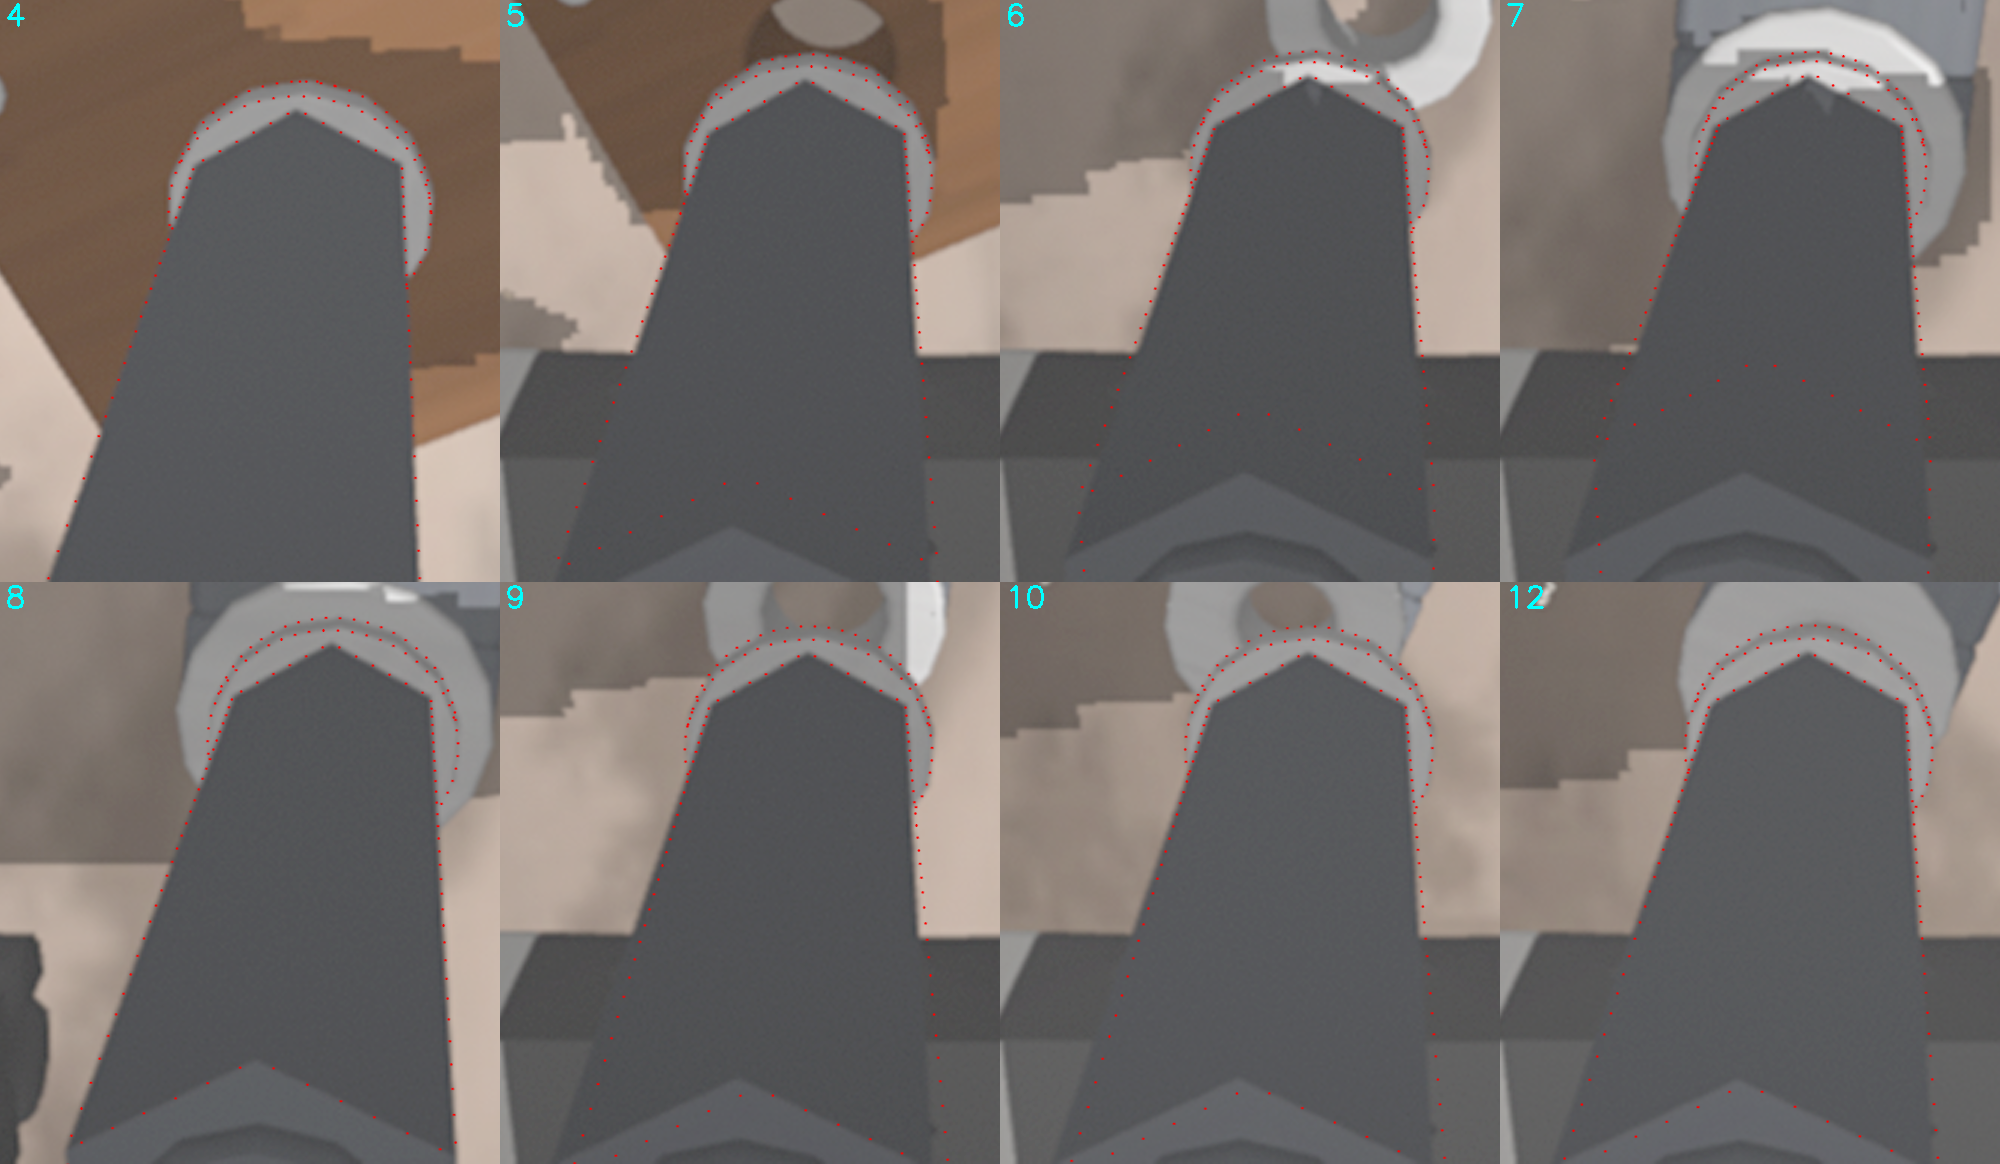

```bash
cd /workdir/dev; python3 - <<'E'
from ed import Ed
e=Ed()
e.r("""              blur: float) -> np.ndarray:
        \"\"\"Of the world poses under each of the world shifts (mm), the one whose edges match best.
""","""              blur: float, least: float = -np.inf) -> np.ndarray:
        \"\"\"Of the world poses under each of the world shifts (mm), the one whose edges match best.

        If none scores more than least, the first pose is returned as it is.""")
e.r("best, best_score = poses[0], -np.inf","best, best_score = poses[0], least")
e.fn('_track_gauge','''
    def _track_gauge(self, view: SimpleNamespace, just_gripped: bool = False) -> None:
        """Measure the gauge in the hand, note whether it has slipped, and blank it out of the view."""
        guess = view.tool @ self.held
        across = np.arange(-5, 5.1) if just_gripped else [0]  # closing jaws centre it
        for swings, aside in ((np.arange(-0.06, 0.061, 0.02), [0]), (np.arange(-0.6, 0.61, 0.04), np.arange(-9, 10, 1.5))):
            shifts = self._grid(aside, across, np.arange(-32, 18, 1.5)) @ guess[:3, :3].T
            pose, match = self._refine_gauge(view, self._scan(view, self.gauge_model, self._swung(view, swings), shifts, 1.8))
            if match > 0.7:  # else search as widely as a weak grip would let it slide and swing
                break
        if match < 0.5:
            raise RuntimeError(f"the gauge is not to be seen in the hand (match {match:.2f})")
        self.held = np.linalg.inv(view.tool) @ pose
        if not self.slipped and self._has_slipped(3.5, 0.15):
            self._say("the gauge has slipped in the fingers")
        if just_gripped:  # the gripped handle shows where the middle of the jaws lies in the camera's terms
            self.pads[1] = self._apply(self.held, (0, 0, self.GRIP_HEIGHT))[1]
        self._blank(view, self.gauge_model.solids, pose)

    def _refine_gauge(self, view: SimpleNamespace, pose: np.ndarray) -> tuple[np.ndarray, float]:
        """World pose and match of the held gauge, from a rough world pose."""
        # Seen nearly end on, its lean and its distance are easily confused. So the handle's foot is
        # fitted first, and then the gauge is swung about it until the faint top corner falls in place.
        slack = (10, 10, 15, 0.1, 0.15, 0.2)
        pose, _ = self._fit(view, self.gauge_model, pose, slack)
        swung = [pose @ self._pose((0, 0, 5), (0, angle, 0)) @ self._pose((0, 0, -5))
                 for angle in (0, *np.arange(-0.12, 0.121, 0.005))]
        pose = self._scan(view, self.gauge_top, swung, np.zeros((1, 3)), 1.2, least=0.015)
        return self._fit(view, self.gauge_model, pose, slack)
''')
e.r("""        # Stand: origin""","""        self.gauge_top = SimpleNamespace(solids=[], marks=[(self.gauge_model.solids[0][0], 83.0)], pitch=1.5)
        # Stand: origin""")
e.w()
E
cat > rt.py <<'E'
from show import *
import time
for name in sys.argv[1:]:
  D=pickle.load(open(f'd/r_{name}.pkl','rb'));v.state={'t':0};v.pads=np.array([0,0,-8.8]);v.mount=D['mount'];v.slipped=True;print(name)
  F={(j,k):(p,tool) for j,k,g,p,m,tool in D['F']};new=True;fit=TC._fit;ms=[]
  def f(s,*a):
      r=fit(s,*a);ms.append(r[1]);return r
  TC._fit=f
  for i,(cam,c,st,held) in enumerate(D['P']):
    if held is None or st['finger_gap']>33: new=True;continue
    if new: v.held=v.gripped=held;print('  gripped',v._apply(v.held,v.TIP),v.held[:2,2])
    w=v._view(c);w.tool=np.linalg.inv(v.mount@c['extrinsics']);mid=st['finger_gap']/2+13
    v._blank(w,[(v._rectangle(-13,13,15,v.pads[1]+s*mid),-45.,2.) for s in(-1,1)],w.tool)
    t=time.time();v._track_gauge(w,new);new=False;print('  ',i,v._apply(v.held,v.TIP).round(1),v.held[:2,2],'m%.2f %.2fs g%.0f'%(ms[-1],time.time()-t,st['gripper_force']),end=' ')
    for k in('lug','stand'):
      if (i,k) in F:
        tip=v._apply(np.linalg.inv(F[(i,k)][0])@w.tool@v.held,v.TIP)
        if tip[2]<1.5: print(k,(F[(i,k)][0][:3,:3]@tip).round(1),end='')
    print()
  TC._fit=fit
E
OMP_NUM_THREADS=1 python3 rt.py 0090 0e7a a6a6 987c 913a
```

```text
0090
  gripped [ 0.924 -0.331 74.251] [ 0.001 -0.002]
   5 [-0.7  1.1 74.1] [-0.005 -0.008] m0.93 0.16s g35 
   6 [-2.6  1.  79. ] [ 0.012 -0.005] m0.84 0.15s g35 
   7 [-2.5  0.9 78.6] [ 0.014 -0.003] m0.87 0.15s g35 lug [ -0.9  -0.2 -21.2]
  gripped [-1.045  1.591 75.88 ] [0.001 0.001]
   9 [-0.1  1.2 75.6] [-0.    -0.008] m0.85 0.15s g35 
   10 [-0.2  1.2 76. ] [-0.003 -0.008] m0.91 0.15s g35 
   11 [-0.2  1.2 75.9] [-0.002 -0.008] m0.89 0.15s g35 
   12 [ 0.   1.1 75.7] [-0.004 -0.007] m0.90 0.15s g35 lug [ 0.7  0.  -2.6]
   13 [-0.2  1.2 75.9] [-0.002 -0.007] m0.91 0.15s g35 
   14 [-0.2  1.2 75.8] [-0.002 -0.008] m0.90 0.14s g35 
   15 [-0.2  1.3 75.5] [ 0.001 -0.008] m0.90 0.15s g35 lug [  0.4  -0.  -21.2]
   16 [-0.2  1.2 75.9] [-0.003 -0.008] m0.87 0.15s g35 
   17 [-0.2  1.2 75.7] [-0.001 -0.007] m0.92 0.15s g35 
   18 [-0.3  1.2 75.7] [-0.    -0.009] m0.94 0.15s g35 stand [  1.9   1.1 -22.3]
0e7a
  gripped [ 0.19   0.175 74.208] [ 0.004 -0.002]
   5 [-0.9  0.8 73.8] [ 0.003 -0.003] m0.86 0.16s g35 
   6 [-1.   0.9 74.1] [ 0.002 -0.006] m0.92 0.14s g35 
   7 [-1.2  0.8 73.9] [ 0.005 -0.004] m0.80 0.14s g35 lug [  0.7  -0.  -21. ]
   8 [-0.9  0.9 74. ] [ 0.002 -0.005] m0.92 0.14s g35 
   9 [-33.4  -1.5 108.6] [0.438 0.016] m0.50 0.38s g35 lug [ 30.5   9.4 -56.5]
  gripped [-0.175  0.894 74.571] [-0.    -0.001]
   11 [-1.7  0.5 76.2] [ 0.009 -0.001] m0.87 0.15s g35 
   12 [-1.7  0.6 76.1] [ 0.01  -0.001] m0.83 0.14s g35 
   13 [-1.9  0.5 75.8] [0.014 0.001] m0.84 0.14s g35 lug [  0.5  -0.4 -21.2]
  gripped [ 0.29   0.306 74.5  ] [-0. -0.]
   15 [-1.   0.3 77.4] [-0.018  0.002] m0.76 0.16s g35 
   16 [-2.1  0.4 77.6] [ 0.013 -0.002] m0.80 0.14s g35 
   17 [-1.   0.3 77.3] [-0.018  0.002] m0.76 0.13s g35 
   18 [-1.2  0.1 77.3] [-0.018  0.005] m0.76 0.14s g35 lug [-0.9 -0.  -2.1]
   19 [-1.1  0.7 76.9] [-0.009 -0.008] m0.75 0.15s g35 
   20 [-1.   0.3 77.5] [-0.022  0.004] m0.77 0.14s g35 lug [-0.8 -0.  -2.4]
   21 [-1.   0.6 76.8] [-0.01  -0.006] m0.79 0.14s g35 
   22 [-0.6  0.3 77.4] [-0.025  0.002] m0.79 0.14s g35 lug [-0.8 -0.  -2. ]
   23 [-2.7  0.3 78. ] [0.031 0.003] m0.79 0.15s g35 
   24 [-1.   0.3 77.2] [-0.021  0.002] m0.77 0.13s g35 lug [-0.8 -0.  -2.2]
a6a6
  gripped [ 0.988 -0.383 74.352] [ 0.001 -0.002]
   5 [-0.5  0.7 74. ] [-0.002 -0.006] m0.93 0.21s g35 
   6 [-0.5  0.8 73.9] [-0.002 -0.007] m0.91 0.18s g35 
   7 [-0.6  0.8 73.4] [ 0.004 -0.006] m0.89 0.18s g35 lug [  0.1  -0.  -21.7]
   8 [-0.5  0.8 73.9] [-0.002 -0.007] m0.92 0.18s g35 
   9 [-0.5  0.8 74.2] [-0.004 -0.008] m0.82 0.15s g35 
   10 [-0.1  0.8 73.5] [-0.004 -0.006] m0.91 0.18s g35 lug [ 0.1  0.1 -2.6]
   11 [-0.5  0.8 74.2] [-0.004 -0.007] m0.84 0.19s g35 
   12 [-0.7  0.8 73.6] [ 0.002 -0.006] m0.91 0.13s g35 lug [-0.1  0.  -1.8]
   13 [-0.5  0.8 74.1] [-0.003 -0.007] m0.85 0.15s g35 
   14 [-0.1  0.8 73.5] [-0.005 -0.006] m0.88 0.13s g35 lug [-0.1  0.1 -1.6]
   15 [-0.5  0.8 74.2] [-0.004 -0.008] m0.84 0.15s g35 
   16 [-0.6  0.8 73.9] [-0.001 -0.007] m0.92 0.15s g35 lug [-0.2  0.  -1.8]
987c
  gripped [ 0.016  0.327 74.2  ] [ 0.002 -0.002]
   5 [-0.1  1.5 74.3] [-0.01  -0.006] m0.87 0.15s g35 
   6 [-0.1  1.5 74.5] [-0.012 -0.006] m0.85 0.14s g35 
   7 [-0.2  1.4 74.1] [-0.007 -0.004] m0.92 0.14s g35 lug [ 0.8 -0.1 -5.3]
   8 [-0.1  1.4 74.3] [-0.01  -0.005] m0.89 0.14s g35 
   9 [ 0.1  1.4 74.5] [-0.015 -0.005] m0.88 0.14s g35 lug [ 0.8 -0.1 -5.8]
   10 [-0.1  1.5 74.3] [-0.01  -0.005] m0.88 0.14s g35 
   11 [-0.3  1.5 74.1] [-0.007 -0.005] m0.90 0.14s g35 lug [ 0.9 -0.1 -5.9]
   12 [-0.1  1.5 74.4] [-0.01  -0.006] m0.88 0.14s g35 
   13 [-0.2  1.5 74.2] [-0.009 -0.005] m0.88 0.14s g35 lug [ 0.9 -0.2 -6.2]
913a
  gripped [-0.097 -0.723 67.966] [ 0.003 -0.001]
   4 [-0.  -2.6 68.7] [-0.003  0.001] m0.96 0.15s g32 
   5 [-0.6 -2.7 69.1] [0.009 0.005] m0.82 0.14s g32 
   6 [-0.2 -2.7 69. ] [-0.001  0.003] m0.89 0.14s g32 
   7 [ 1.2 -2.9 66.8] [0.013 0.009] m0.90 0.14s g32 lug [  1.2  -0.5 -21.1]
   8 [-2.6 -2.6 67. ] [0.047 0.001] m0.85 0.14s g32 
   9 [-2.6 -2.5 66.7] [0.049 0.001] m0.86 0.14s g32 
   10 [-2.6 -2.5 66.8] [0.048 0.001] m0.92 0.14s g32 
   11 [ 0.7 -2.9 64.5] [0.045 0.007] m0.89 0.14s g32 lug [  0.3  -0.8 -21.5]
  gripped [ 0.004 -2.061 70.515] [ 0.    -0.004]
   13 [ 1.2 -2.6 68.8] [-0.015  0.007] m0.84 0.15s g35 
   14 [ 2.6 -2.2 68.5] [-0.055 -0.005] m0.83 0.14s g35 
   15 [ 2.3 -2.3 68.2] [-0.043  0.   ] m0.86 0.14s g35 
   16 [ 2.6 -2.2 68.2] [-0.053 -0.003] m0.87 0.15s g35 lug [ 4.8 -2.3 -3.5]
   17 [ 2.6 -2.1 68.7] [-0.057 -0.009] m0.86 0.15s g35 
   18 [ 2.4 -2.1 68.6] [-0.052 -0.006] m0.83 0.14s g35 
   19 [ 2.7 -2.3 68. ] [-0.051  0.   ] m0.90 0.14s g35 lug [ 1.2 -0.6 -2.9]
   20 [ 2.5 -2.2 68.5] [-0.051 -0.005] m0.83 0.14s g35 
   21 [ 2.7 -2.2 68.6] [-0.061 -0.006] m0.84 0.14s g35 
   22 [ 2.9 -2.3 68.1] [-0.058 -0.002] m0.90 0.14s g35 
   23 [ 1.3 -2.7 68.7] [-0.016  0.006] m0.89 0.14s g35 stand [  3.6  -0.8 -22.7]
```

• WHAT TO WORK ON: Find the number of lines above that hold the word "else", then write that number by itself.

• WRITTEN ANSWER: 2